In 2008 photographer Ruth McDowall moved to Nigeria to work with at risk youth in the city Jos. At that time the city was passing through religious and ethnic conflict. She began to document the escalating conflict in Plateau State, capturing the day-to-day realities and the deep impact it has had on peoples lives. Nowadays her work is becoming increasingly concerned with the environment and man’s relationship to it. I asked Ruth about her latest project ‘Fulani in transition’:

“I had grown an interest in the Fulani during my first few years in Nigeria. In 2013 I was commissioned by UNESCO to make a story about education for nomadic children in northern Nigeria.

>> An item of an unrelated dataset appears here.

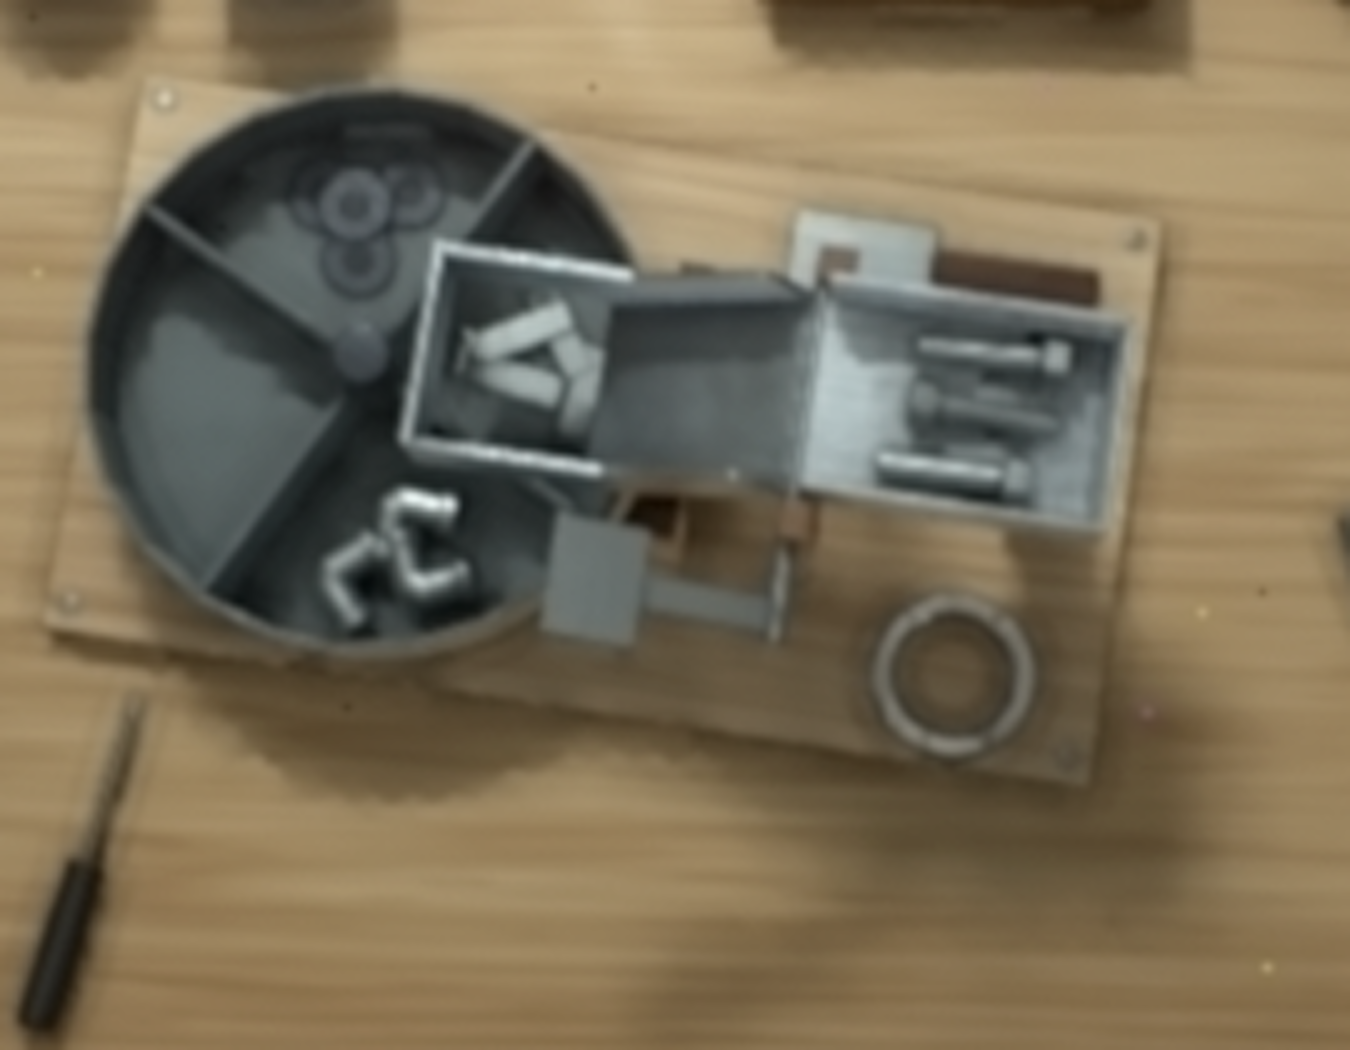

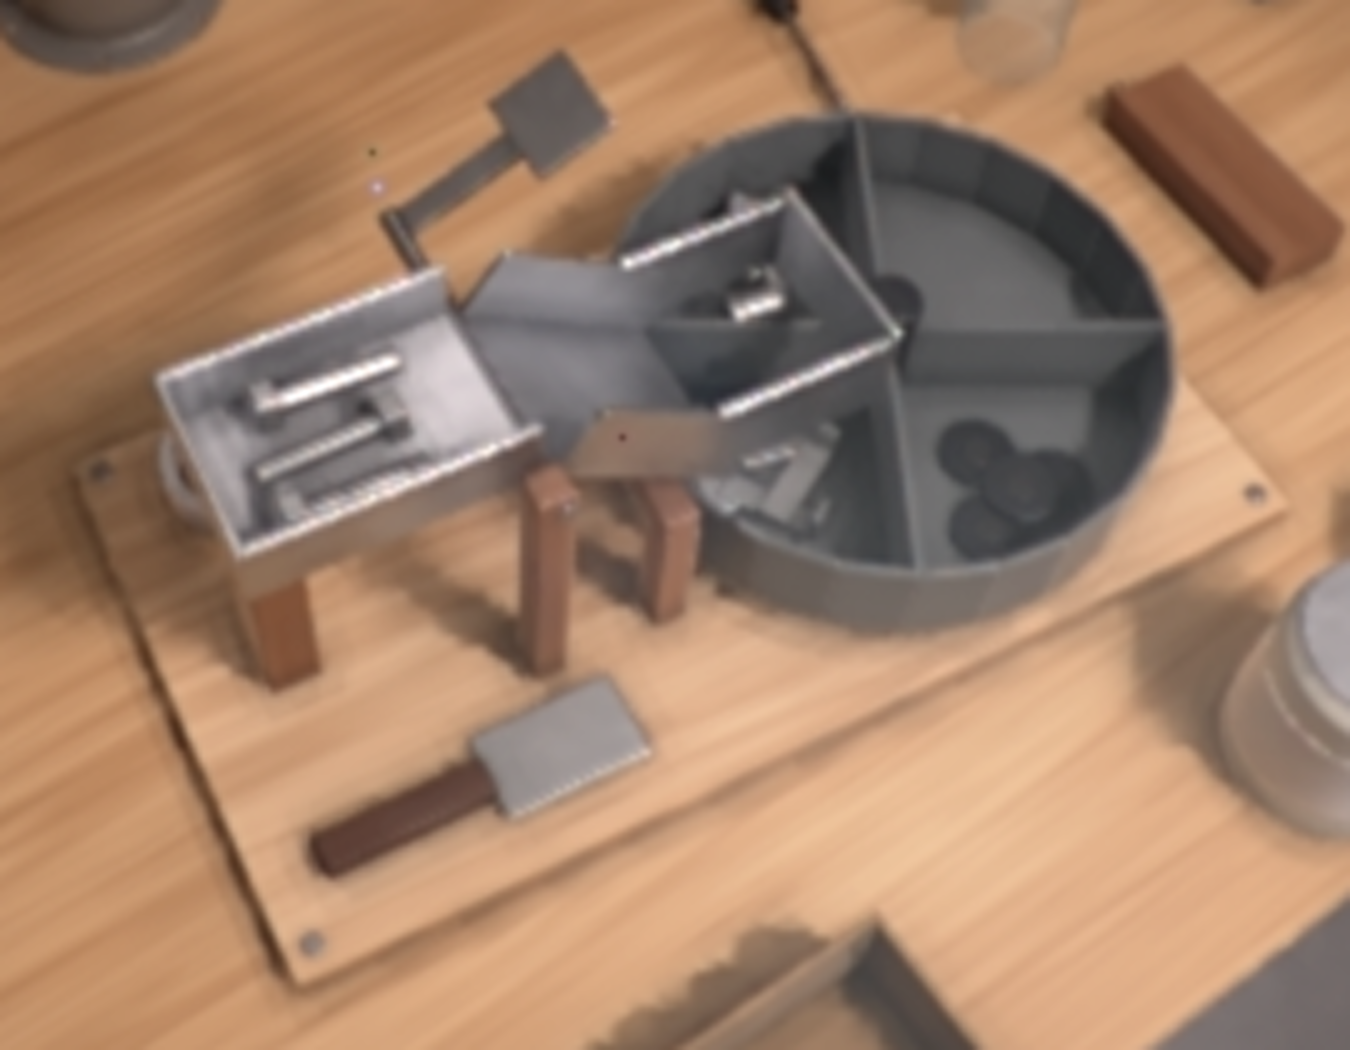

I got to spend several weeks walking one and a half hours to school each way with Fulani children, and observing their lifestyles. The Fulani are the largest nomadic people group in the world, with an estimated population of over 20 million they span from Senegal across to Sudan. For various reasons their nomadic lifestyle is changing, and at risk. They are struggling with the changes in the environment; desertification, deforestation, overpopulation and climate change, are all factors that are making their lifestyles difficult. Many are now semi nomadic or totally settled.”

“In West Africa the environment is for the most part exploited and disregarded. Intensive fishing practices have disrupted the balance of life in the ocean and unsustainable exploitation of earth’s resources have led to extreme climate conditions and desertification.”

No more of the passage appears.